"Cenâb-ı Hak, insanlara cüz-ü ihtiyarî vermekle, onları âlem-i ef’âle masdar yaptı. O âlem-i ef’âli bir nizam altında almak üzere..." İzah eder misiniz?
Değerli Kardeşimiz;
"Hülasa: Cenâb-ı Hak, insanlara cüz-ü ihtiyarî vermekle, onları âlem-i ef’âle masdar yaptı. O âlem-i ef’âli bir nizam altında almak üzere kelâmını, yani Kur’ân’ını da resul olarak o âlem-i ef’âle gönderdi. Binaenaleyh, tanzif ve tanzim için yapılan ilahi bir program, itirazlara mahal olamaz." (İşaratü'l-İ'caz, Bakara Suresi, 26-27. Ayetin Tefsiri)
Buradaki masdar ifadesi bir fiili yaratmak ve icat etmek anlamında değil, iyi ile kötü arasında bir tercih yapmak seçimde bulunabilme yeteneğidir. İnsanı diğer mahlukattan ayıran ve üstün kılan en önemli özelliği iman ile küfür ve iyi ile kötü arasında seçim yapabilme özelliğidir. Fiil aleminden maksat iman ile küfür, iyi ile kötü, hayır ile şer arasında tercih yapma ve yapabilme aralığıdır.

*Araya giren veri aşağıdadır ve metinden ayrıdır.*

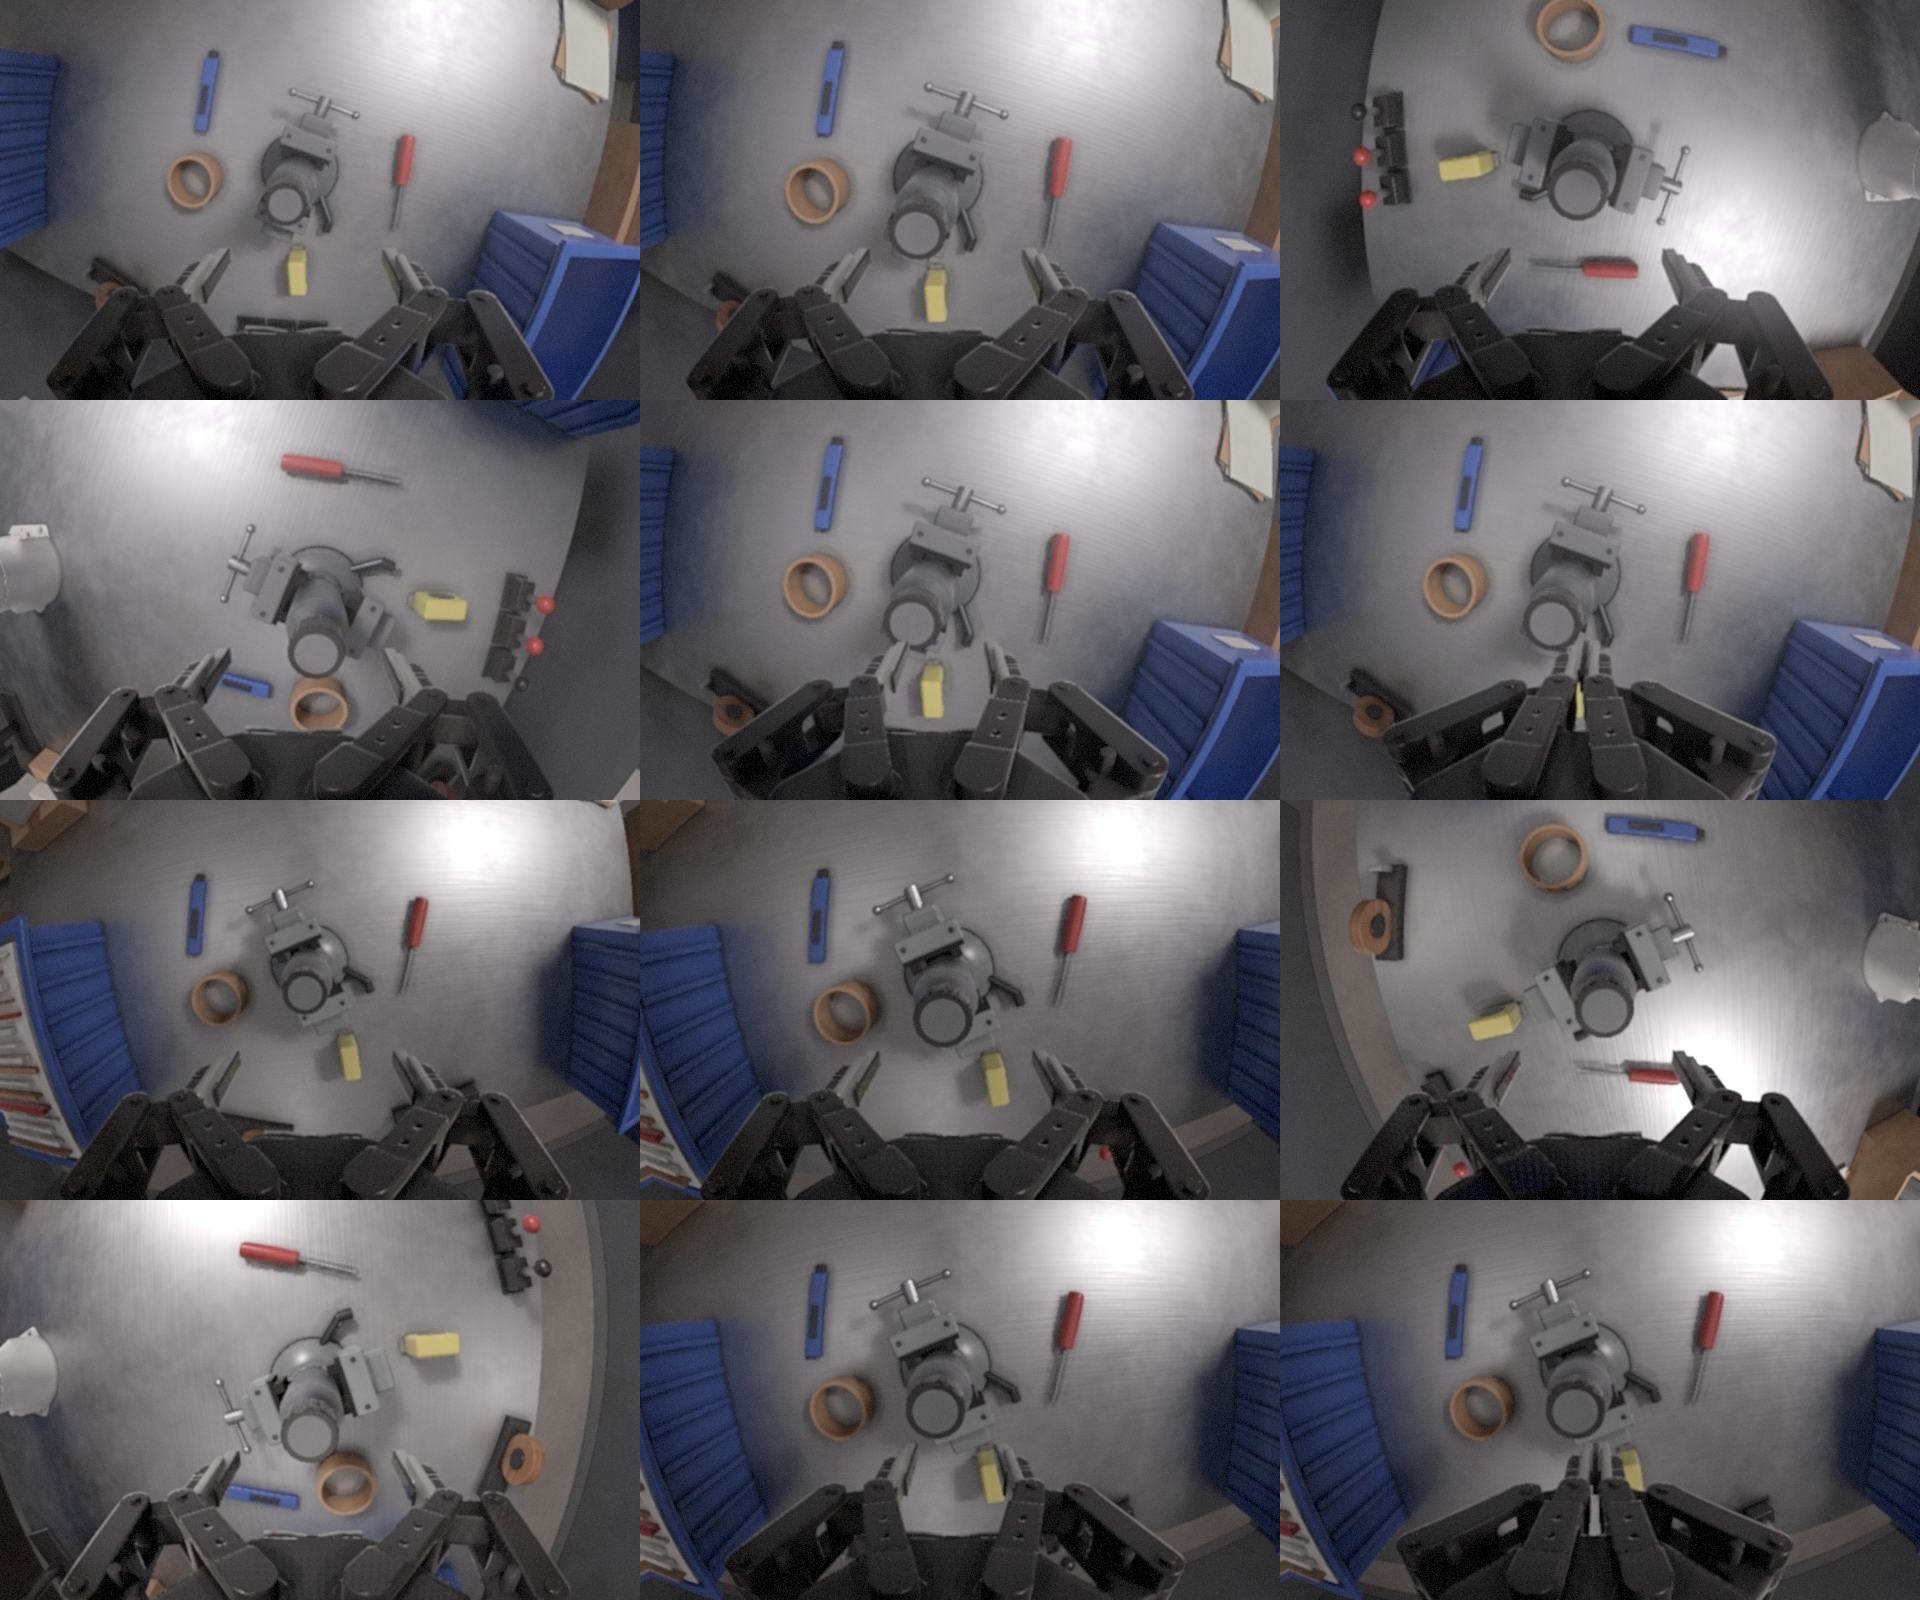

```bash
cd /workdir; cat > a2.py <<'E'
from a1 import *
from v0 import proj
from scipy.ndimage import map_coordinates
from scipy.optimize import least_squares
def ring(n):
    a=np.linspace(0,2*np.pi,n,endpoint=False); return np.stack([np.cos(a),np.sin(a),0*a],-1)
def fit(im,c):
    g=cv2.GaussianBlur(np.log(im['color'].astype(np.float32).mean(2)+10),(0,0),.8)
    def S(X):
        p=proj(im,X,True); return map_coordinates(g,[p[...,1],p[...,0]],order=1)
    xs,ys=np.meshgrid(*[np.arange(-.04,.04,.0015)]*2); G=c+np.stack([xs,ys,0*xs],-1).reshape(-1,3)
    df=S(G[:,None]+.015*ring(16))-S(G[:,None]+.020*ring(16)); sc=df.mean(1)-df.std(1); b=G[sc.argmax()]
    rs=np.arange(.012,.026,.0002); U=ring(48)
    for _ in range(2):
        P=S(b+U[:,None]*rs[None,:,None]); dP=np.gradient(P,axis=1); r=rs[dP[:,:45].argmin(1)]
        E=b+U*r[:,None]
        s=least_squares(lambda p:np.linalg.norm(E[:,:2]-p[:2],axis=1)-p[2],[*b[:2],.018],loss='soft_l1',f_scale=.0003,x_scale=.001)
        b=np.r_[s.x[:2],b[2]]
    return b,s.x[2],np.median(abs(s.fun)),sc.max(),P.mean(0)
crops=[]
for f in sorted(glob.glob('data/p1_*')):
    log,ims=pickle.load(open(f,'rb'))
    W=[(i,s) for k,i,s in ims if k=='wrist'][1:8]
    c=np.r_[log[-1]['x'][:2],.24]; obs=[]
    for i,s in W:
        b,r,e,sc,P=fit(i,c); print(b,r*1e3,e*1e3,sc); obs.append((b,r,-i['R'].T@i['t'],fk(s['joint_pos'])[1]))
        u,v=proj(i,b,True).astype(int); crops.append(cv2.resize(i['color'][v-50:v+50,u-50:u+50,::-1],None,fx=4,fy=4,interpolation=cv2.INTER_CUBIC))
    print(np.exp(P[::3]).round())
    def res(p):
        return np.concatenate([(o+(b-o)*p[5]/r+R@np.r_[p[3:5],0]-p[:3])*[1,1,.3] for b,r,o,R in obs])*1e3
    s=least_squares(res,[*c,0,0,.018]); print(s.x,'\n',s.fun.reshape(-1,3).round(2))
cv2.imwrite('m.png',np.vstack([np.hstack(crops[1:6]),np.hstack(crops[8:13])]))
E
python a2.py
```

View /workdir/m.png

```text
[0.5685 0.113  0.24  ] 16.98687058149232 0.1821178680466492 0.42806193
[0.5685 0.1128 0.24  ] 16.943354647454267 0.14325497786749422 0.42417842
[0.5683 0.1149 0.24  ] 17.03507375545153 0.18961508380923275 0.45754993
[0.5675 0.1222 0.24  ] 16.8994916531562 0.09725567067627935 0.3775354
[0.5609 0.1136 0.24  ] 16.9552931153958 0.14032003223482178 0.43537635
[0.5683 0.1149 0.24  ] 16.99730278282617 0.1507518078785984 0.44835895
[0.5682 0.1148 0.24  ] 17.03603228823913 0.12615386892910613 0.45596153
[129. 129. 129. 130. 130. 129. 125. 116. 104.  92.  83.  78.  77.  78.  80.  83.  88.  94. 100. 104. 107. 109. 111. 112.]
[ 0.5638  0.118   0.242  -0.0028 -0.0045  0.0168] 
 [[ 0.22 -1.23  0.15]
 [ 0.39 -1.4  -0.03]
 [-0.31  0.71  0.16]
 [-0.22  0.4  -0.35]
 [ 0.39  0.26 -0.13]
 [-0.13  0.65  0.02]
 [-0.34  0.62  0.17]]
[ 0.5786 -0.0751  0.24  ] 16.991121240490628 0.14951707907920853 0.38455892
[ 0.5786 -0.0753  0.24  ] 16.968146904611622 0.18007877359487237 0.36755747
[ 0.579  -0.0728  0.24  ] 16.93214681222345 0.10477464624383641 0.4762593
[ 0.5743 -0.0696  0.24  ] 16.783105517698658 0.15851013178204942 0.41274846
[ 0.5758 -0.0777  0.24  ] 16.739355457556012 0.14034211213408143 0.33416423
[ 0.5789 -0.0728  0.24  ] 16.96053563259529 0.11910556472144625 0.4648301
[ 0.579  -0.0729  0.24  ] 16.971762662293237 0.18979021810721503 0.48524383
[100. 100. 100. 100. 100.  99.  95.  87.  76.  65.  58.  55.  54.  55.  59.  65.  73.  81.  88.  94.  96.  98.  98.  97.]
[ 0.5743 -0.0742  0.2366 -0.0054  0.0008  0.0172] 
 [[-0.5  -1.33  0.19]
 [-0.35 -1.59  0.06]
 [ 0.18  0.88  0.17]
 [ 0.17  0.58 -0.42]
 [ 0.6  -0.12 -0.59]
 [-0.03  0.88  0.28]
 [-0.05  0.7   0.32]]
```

Allah insana fiil aleminde seçim yapma hürriyeti vermekle kalmıyor, bu seçimi neye ve kime göre yapması gerektiğini ders vermek amacı ile dinleri ve peygamberleri gönderiyor. Şayet Allah dinleri göndermese insanı mesul ve sorumlu tutmaz. Evet, Kur’an insanın seçimlerini düzen altına alan insana nasıl hareket etmesi gerektiğini gösteren bir rehberdir. Ve insan bu rehbere uymakla mükelleftir uymazsa mesul olur:
"...Cenâb-ı Hak, verdiği cüz-ü ihtiyarî ile ef’âl-i ihtiyariye âlemini kesbiyle teşkil etmeye insanı mükellef kıldığı gibi,.." (bk. age. a.y. devamı)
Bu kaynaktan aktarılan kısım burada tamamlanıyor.